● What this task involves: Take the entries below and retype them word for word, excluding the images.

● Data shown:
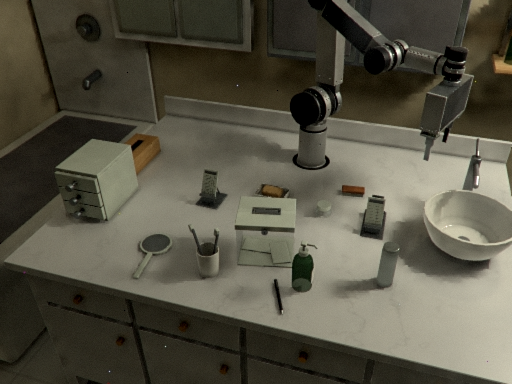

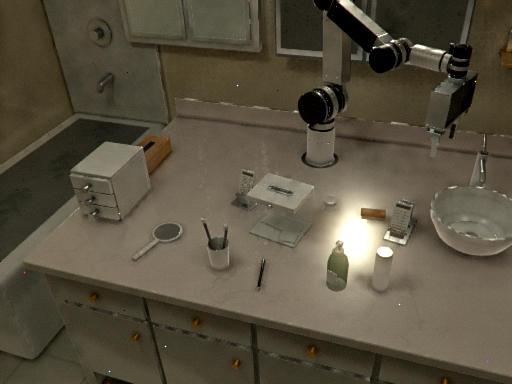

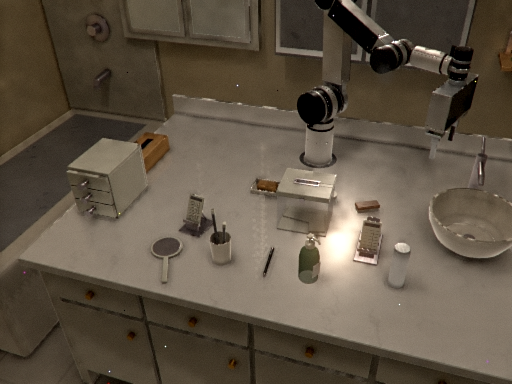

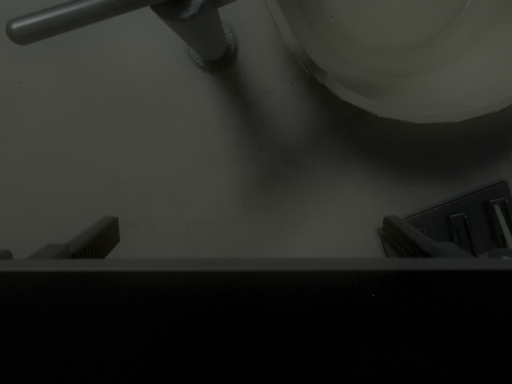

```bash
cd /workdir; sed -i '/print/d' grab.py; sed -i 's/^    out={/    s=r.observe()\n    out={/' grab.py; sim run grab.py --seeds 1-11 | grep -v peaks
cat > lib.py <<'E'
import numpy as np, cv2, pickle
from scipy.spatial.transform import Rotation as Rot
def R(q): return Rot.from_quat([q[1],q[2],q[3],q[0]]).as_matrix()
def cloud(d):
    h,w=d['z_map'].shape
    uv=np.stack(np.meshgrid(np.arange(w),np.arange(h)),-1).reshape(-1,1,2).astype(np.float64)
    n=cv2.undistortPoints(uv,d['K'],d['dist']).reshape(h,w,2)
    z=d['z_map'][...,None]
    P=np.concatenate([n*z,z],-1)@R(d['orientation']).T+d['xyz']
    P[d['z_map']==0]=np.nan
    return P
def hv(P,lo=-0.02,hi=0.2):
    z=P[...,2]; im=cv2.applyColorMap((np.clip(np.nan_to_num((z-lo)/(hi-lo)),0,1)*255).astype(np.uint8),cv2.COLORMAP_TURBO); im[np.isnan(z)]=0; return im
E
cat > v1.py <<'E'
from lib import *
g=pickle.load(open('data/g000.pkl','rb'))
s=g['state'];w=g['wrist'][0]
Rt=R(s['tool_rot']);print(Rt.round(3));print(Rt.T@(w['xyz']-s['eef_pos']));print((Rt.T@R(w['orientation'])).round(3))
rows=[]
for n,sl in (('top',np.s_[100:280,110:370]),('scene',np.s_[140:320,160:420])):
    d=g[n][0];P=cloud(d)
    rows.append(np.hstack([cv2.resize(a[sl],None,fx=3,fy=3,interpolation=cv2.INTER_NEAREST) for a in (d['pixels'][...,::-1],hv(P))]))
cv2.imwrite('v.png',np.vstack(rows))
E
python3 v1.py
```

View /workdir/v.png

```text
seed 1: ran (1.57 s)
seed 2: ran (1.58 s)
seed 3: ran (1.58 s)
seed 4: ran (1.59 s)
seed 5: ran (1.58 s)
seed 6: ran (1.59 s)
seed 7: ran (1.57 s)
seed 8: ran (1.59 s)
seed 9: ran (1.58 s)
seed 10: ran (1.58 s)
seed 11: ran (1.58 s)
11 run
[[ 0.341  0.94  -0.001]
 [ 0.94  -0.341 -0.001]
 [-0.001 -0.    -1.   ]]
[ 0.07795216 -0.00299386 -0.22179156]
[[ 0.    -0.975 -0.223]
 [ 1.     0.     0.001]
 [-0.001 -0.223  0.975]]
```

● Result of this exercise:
```bash
cd /workdir; sed -i '/print/d' grab.py; sed -i 's/^    out={/    s=r.observe()\n    out={/' grab.py; sim run grab.py --seeds 1-11 | grep -v peaks
cat > lib.py <<'E'
import numpy as np, cv2, pickle
from scipy.spatial.transform import Rotation as Rot
def R(q): return Rot.from_quat([q[1],q[2],q[3],q[0]]).as_matrix()
def cloud(d):
    h,w=d['z_map'].shape
    uv=np.stack(np.meshgrid(np.arange(w),np.arange(h)),-1).reshape(-1,1,2).astype(np.float64)
    n=cv2.undistortPoints(uv,d['K'],d['dist']).reshape(h,w,2)
    z=d['z_map'][...,None]
    P=np.concatenate([n*z,z],-1)@R(d['orientation']).T+d['xyz']
    P[d['z_map']==0]=np.nan
    return P
def hv(P,lo=-0.02,hi=0.2):
    z=P[...,2]; im=cv2.applyColorMap((np.clip(np.nan_to_num((z-lo)/(hi-lo)),0,1)*255).astype(np.uint8),cv2.COLORMAP_TURBO); im[np.isnan(z)]=0; return im
E
cat > v1.py <<'E'
from lib import *
g=pickle.load(open('data/g000.pkl','rb'))
s=g['state'];w=g['wrist'][0]
Rt=R(s['tool_rot']);print(Rt.round(3));print(Rt.T@(w['xyz']-s['eef_pos']));print((Rt.T@R(w['orientation'])).round(3))
rows=[]
for n,sl in (('top',np.s_[100:280,110:370]),('scene',np.s_[140:320,160:420])):
    d=g[n][0];P=cloud(d)
    rows.append(np.hstack([cv2.resize(a[sl],None,fx=3,fy=3,interpolation=cv2.INTER_NEAREST) for a in (d['pixels'][...,::-1],hv(P))]))
cv2.imwrite('v.png',np.vstack(rows))
E
python3 v1.py
```

View /workdir/v.png

```text
seed 1: ran (1.57 s)
seed 2: ran (1.58 s)
seed 3: ran (1.58 s)
seed 4: ran (1.59 s)
seed 5: ran (1.58 s)
seed 6: ran (1.59 s)
seed 7: ran (1.57 s)
seed 8: ran (1.59 s)
seed 9: ran (1.58 s)
seed 10: ran (1.58 s)
seed 11: ran (1.58 s)
11 run
[[ 0.341  0.94  -0.001]
 [ 0.94  -0.341 -0.001]
 [-0.001 -0.    -1.   ]]
[ 0.07795216 -0.00299386 -0.22179156]
[[ 0.    -0.975 -0.223]
 [ 1.     0.     0.001]
 [-0.001 -0.223  0.975]]
```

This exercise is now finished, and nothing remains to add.